Runtime default flow:

  1. The listener receives a raw frame and applies the FramePipeline transform path.
  2. ProcessMessage(...) in the derived protocol handles payload semantics. This is the required override.
  3. PostProcessMessage(...) runs OnPostProcess(...), updates counters, and optionally disconnects if KeepConnectionOpen is false.

Implementation Contract

To create a custom protocol, you must inherit from Protocol and provide the following:

public class MyProtocol : Protocol
{
    public override void ProcessMessage(object? sender, IConnectEventArgs args)
    {
        // 1. Read packet data from args.Lease (already decrypted/decompressed)
        // 2. Perform business routing (e.g., call a Dispatcher)
        // 3. The lease is disposed automatically after this method returns
    }
}

Key Public Members

  • ProcessMessage(object? sender, IConnectEventArgs args)
  • PostProcessMessage(object? sender, IConnectEventArgs args)
  • OnAccept(IConnection connection, CancellationToken cancellationToken = default)
  • SetConnectionAcceptance(bool isEnabled)
  • GenerateReport() / GetReportData()
  • IsAccepting
  • KeepConnectionOpen
  • TotalMessages
  • TotalErrors

Extensibility Points

  • ValidateConnection(IConnection connection): Called during the accept phase.

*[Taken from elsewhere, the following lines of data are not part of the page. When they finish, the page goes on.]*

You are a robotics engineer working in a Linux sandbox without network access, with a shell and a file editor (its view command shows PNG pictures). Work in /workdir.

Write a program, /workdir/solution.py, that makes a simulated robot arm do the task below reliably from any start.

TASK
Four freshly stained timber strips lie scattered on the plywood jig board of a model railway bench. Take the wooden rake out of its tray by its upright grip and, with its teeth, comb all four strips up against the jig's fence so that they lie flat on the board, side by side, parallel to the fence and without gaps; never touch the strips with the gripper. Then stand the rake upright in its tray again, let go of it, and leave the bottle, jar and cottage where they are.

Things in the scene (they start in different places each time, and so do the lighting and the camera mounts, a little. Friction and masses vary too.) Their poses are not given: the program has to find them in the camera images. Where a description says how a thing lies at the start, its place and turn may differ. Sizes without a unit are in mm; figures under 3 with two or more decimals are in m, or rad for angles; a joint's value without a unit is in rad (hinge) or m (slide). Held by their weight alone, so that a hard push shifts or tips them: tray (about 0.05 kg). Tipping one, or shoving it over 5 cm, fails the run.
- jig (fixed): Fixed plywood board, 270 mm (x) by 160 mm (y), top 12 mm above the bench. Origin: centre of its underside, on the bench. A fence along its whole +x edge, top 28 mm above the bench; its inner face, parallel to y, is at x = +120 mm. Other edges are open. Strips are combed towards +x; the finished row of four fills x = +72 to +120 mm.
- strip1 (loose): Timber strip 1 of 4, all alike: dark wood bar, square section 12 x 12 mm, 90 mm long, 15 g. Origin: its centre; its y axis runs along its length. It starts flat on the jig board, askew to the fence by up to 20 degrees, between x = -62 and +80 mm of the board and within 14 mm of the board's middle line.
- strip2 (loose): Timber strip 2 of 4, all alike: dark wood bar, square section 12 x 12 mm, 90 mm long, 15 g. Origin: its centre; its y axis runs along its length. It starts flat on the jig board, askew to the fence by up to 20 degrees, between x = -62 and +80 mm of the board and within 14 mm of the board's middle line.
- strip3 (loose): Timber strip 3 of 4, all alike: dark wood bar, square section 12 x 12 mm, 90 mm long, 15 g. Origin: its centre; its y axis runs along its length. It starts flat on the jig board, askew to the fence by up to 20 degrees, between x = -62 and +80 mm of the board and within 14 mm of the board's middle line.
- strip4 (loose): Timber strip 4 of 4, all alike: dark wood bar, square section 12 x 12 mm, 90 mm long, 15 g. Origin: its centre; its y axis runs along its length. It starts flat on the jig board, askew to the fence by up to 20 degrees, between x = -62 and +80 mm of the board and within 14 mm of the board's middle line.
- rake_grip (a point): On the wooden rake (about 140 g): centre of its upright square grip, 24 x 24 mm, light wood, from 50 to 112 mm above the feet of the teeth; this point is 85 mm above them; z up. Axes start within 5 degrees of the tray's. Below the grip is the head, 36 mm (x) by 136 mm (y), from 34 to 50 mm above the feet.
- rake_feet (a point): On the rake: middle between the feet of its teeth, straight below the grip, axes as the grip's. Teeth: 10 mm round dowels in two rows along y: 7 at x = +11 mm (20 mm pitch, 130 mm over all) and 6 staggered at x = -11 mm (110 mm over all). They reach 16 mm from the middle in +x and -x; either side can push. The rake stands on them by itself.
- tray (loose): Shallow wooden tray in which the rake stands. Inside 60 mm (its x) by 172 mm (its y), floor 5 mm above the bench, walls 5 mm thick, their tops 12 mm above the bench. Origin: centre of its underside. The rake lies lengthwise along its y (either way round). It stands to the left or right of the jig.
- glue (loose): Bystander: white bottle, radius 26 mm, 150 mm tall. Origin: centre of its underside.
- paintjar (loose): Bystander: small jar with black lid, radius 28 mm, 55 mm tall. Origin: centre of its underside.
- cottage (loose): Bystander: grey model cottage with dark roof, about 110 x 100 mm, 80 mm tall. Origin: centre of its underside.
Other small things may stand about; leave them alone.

Return false to reject a connection immediately.
  • OnAccept(IConnection connection, CancellationToken cancellationToken = default): Called for accepted TCP connections. The default implementation checks IsAccepting, calls ValidateConnection(...), and starts connection.TCP.BeginReceive(...).
  • SetConnectionAcceptance(bool isEnabled): Convenience API from src/Nalix.Network/Protocols/Protocol.Core.cs for toggling the acceptance state while also emitting the built-in log message.
  • OnPostProcess(IConnectEventArgs args): Runs after ProcessMessage.
  • OnConnectionError(IConnection connection, Exception exception): Capture transport layer failures or protocol violations.
  • Dispose(bool disposing): Standard lifecycle cleanup.

Best Practices

  • Keep protocol code focused on protocol-level routing; route business logic to packet handlers or dispatch code.
  • Use ValidateConnection for admission checks only.
  • Use GenerateReport() / GetReportData() when debugging acceptance and post-process failures.